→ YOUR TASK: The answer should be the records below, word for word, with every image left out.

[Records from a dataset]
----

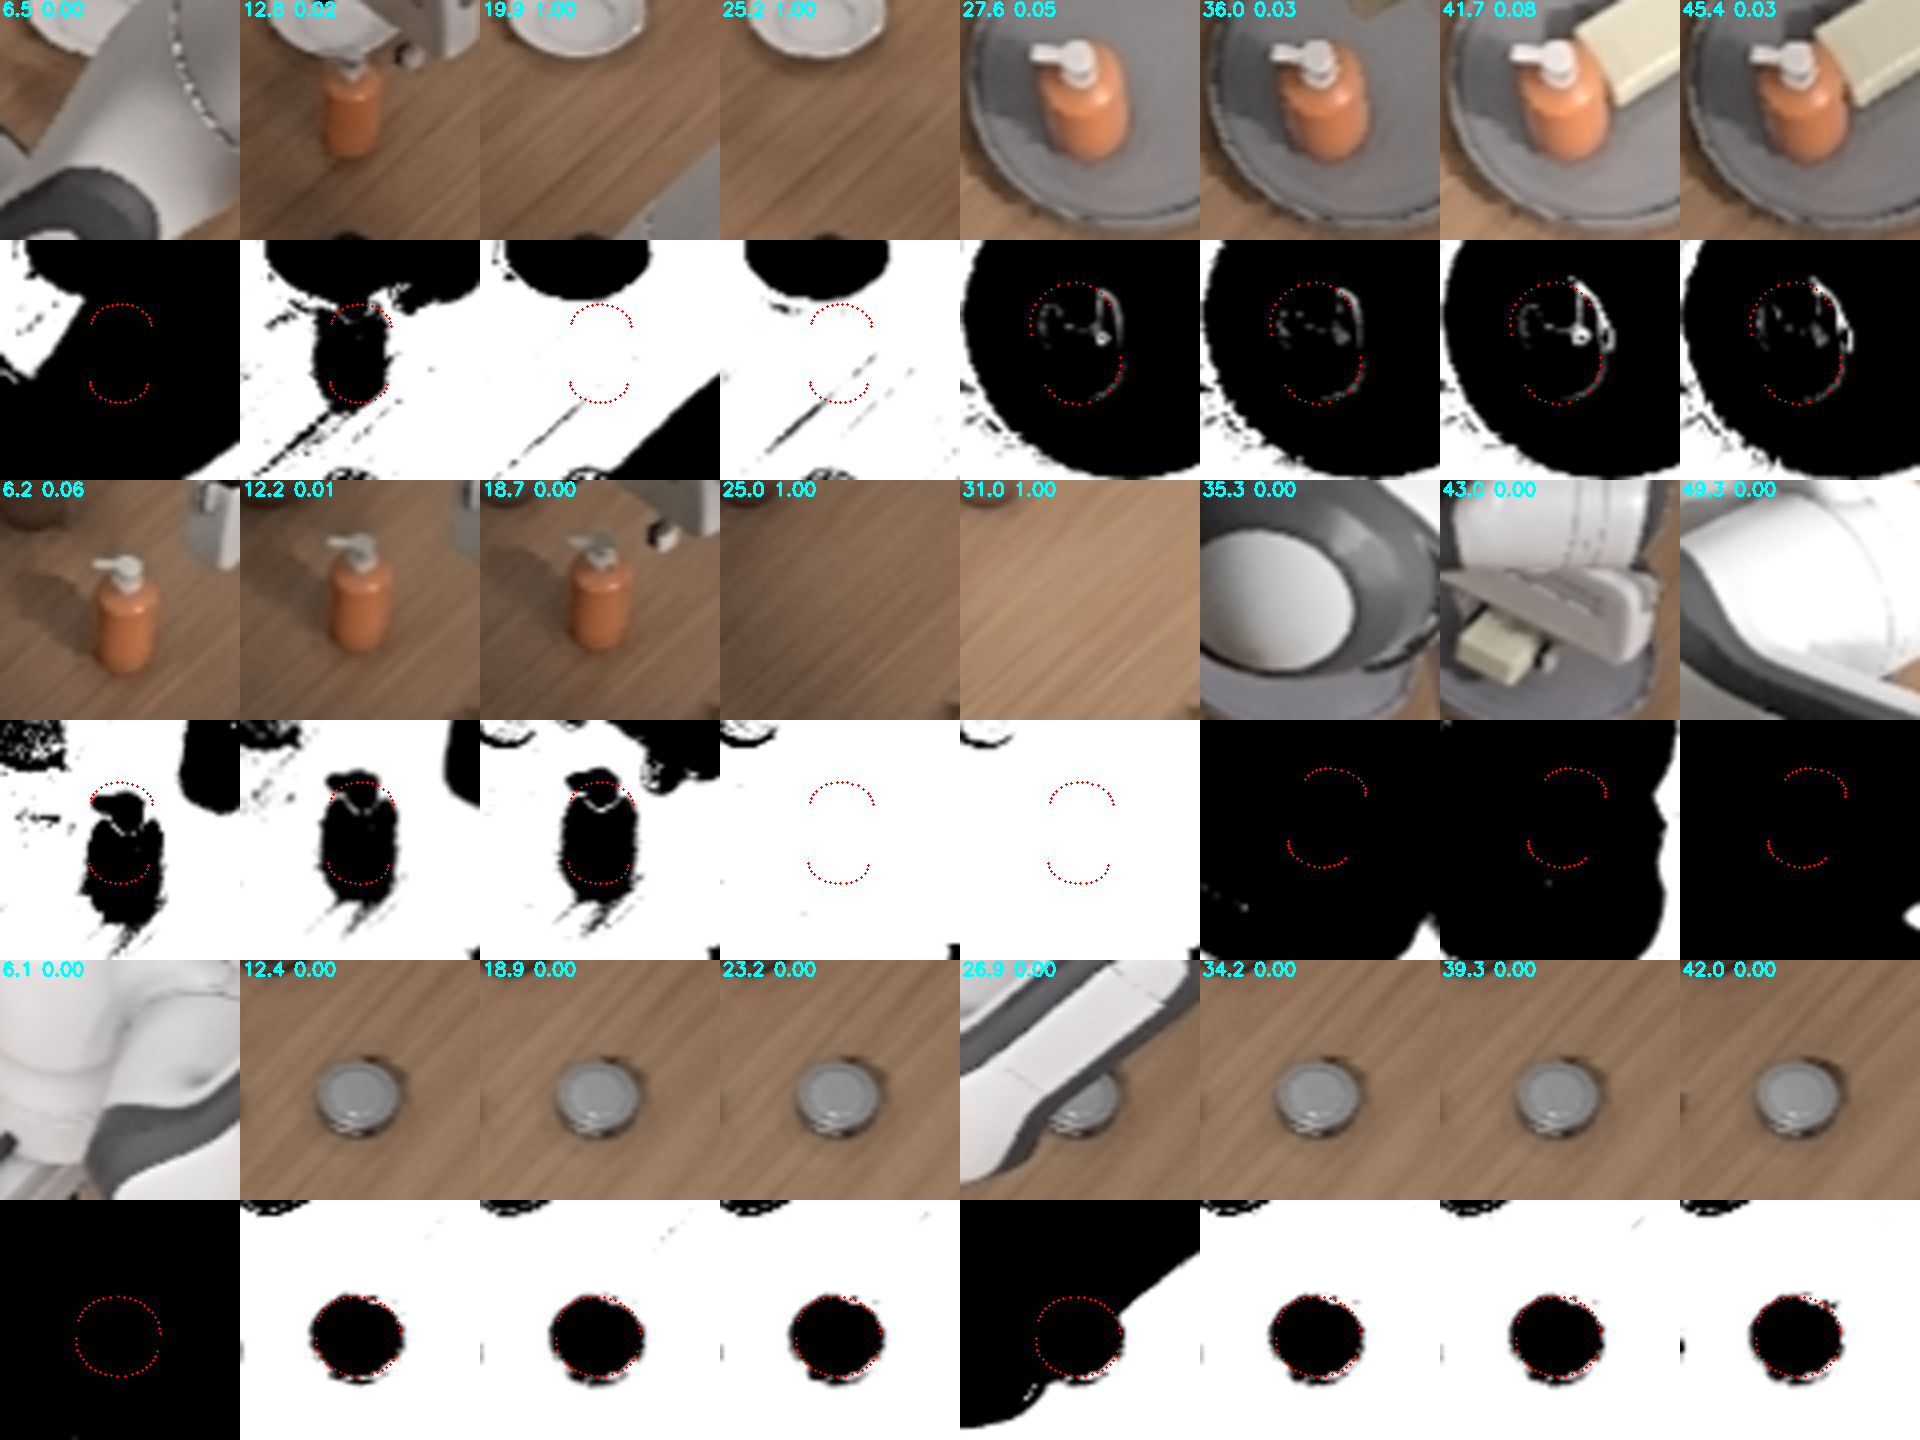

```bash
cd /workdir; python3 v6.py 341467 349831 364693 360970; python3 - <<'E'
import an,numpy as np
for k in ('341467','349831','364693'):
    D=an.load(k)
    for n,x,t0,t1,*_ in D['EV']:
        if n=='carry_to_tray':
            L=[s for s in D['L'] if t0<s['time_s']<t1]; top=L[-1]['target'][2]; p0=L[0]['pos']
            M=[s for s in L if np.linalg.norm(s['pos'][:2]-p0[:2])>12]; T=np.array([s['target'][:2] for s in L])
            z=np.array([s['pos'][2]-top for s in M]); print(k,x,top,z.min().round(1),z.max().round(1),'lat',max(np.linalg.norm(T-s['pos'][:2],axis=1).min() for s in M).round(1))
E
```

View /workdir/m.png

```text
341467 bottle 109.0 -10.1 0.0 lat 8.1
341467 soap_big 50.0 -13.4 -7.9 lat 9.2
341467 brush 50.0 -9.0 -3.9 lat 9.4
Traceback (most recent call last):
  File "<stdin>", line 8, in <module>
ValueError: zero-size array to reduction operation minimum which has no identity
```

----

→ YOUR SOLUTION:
```bash
cd /workdir; python3 v6.py 341467 349831 364693 360970; python3 - <<'E'
import an,numpy as np
for k in ('341467','349831','364693'):
    D=an.load(k)
    for n,x,t0,t1,*_ in D['EV']:
        if n=='carry_to_tray':
            L=[s for s in D['L'] if t0<s['time_s']<t1]; top=L[-1]['target'][2]; p0=L[0]['pos']
            M=[s for s in L if np.linalg.norm(s['pos'][:2]-p0[:2])>12]; T=np.array([s['target'][:2] for s in L])
            z=np.array([s['pos'][2]-top for s in M]); print(k,x,top,z.min().round(1),z.max().round(1),'lat',max(np.linalg.norm(T-s['pos'][:2],axis=1).min() for s in M).round(1))
E
```

View /workdir/m.png

```text
341467 bottle 109.0 -10.1 0.0 lat 8.1
341467 soap_big 50.0 -13.4 -7.9 lat 9.2
341467 brush 50.0 -9.0 -3.9 lat 9.4
Traceback (most recent call last):
  File "<stdin>", line 8, in <module>
ValueError: zero-size array to reduction operation minimum which has no identity
```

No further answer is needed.